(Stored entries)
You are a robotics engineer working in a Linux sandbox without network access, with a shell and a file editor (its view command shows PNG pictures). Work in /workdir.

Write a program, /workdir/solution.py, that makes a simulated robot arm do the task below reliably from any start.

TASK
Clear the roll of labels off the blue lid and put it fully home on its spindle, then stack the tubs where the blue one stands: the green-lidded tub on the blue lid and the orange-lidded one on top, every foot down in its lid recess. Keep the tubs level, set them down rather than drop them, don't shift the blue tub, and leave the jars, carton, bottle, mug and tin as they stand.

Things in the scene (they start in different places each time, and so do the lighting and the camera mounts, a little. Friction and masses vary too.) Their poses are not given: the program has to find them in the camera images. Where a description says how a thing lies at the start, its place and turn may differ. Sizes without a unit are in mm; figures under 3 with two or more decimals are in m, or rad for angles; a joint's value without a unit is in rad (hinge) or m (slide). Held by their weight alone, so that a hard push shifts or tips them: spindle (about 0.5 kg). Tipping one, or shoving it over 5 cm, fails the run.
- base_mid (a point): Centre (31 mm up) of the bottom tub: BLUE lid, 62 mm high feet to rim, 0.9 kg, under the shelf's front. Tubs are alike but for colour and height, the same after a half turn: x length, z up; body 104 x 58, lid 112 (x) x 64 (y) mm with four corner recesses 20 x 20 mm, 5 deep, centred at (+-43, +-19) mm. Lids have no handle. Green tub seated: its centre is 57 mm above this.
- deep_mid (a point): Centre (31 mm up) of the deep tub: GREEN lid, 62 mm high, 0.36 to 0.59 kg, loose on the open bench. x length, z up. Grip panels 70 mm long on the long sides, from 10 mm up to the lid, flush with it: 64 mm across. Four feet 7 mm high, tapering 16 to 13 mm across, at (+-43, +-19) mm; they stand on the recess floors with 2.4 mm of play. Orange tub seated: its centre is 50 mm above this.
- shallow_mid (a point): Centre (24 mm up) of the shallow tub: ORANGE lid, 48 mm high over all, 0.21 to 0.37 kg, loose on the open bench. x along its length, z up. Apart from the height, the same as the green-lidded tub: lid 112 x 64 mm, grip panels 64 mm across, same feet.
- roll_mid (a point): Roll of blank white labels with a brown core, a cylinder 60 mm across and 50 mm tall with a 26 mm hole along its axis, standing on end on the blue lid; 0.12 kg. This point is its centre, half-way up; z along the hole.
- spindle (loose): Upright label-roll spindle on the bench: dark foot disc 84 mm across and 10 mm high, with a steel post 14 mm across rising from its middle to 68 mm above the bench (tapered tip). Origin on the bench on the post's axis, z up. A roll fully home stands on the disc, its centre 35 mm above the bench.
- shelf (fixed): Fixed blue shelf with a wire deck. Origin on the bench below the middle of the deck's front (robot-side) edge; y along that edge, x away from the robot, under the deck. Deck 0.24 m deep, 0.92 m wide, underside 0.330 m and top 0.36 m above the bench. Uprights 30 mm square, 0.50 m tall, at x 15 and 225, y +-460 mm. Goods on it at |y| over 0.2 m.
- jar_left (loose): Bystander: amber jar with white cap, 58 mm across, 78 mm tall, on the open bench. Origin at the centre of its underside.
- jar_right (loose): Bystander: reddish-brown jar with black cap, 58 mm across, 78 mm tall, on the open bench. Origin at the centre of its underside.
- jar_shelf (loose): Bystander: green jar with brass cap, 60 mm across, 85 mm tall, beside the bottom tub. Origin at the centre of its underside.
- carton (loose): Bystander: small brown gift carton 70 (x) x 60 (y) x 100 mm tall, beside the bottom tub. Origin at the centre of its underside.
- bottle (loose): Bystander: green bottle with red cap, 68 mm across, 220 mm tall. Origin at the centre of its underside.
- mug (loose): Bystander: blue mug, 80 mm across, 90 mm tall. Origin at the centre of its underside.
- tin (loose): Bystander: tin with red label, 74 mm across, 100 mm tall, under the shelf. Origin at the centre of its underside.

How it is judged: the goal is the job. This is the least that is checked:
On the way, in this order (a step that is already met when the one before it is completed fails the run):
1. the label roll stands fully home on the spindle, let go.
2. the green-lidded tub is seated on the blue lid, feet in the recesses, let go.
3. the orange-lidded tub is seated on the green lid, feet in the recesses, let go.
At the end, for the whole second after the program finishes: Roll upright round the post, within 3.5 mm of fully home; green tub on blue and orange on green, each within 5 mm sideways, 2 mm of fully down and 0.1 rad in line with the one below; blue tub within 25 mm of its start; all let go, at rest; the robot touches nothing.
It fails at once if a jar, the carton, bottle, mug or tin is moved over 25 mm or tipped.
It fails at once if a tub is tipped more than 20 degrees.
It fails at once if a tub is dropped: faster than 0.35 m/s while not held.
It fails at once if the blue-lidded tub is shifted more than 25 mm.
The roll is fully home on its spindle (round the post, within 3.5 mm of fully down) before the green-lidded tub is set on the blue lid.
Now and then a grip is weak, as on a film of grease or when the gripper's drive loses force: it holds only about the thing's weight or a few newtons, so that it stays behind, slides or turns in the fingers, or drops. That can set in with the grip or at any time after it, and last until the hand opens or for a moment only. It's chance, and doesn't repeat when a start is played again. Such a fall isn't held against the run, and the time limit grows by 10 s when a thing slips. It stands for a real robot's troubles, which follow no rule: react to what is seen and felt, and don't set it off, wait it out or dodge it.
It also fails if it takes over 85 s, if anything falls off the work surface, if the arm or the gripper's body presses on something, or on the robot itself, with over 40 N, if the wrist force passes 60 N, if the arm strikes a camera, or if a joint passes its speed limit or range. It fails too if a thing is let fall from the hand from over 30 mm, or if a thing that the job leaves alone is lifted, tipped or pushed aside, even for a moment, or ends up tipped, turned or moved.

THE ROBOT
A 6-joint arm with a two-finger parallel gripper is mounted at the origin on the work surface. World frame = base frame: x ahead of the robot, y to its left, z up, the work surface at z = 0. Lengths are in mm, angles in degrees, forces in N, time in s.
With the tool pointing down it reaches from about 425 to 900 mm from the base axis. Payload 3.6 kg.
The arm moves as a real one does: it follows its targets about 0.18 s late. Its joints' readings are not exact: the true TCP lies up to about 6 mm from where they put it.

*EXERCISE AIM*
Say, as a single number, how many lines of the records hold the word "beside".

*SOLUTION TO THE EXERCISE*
2